Soundlessly, Marra ordered the attack with a stab of her mace and went over the top of the rubble. The others followed close behind.
It was only a short sprint from the scattered ruins of Administration. Reaching the mages who were exchanging projectiles with the two crossbowmen on the temple roof would be a matter of moments. It didn’t matter.
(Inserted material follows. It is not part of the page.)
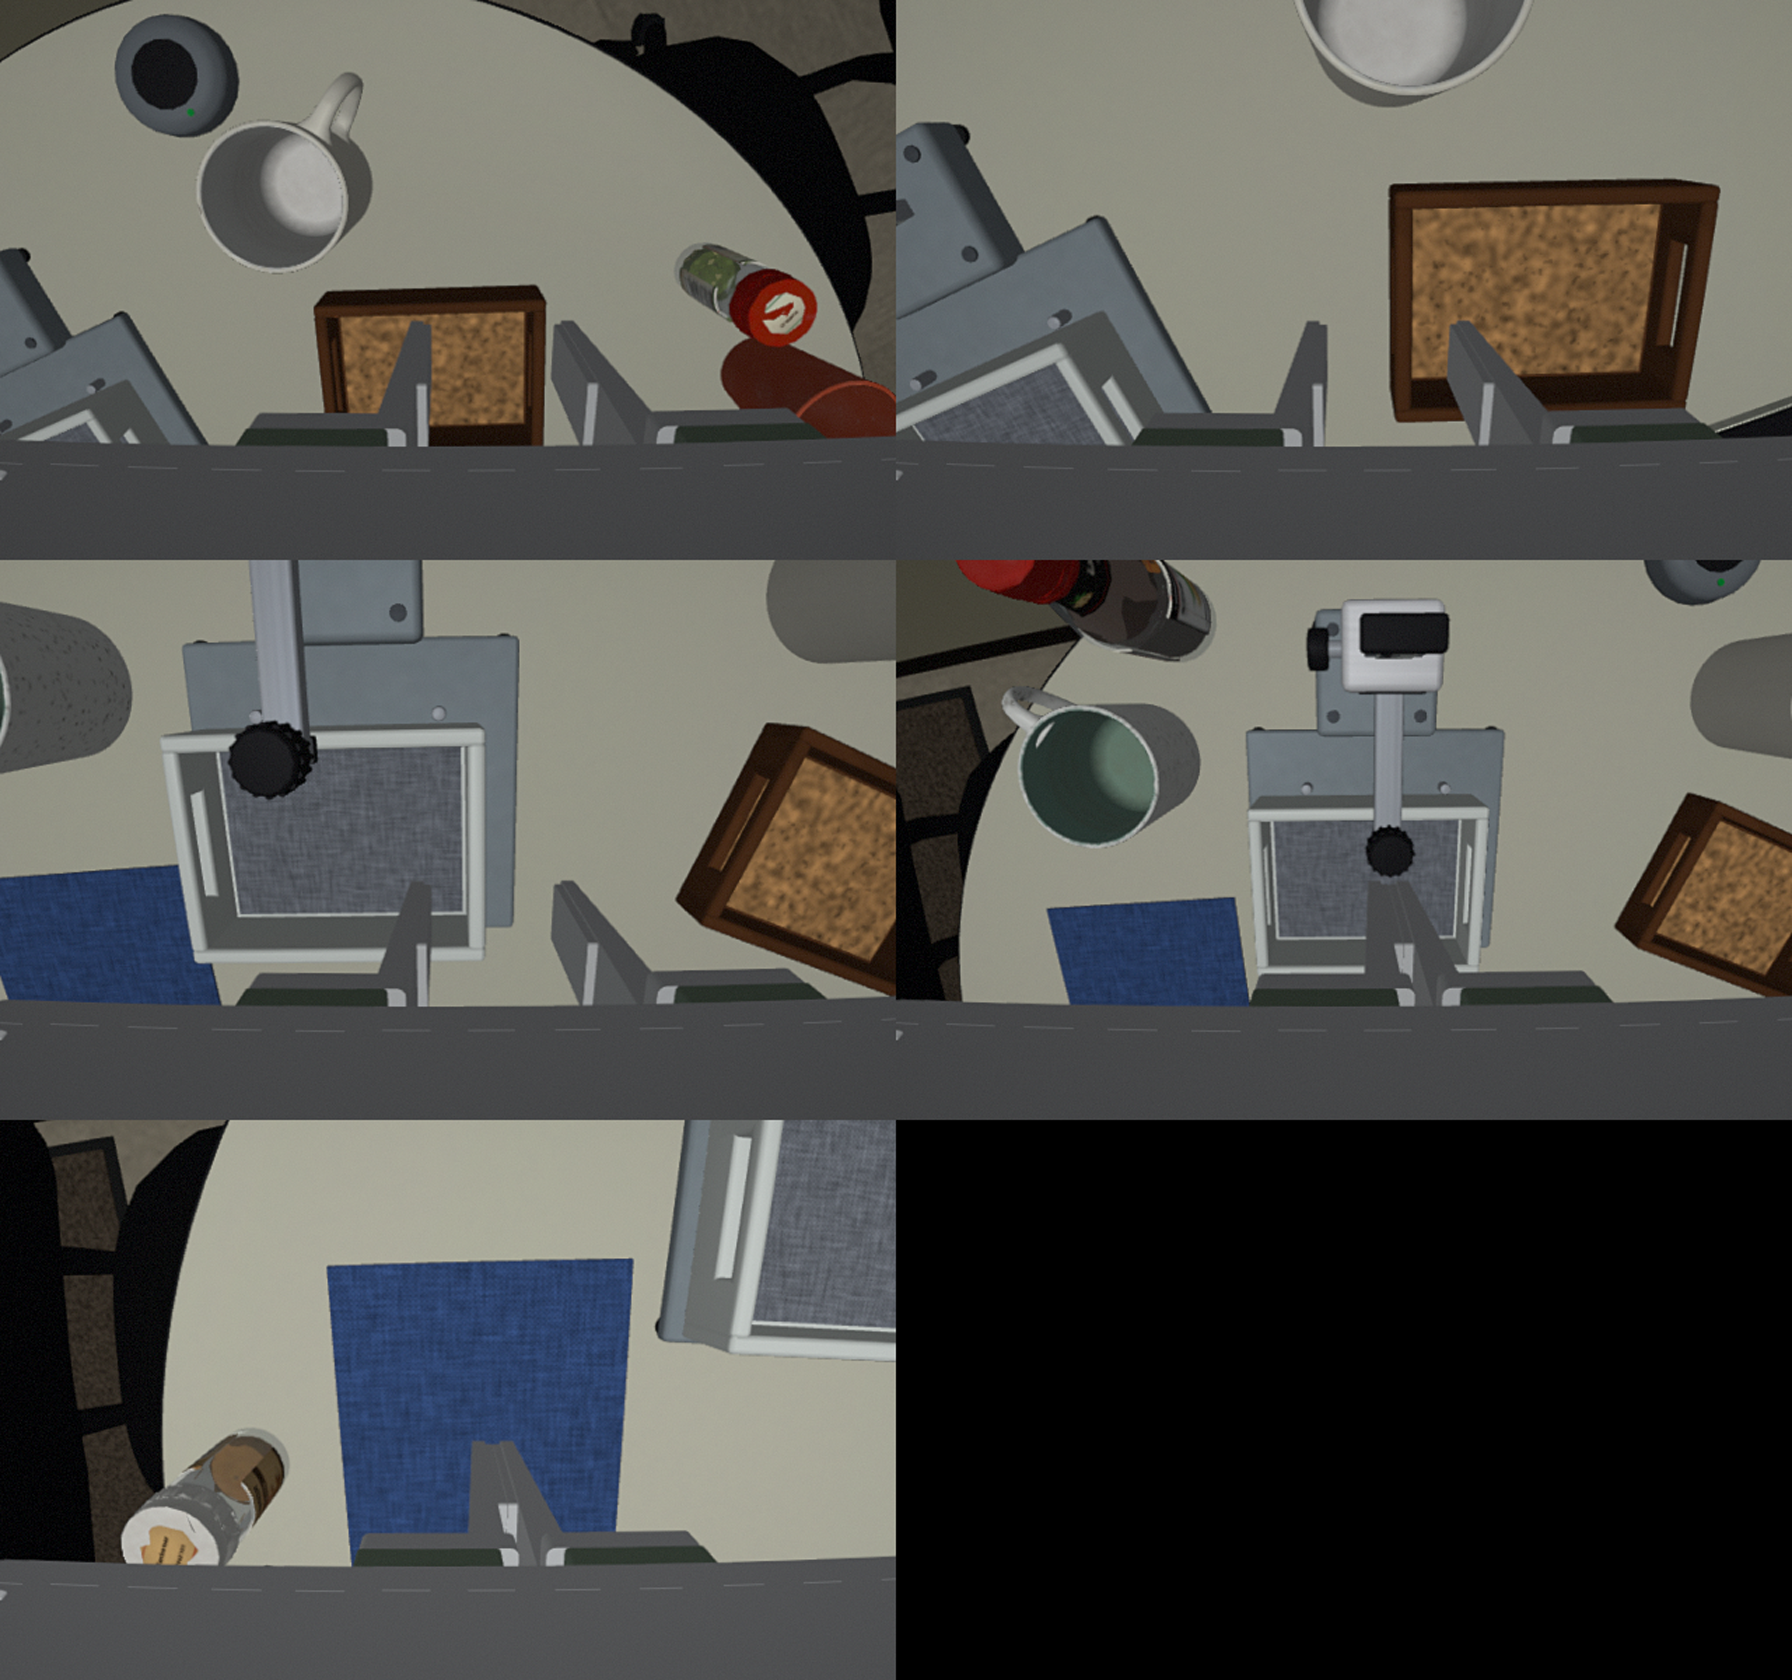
The Earthbreaker reacted so quickly that he might as well have been expecting them. From his position behind the Waystone, the most mana-starved point in the entire Splinter, he whirled around with a cry of “Behind us!” sweeping his right hand in a counter-clockwise arc north to south. In the line that his gesture traced across the square the cobbles exploded upward, and a dense hedge of inch-thick three-foot spikes of stone speared out, jutting crazily in every direction only feet in front of the charging Bluesky guild members.
Many of them had the reflexes to stop, or to jump. A few had the Attributes to make it count. Rayni threw herself sideways with a startled yelp, scrambling on hands and feet around the southern end of the hedge. Messy cleared the spikes, having leapt instinctively as soon as they began appearing and no doubt only making it thanks to the bonus Strength from her Class. She didn’t see what happened to Petra. The woman was stocky, but also strong. It could have gone either way.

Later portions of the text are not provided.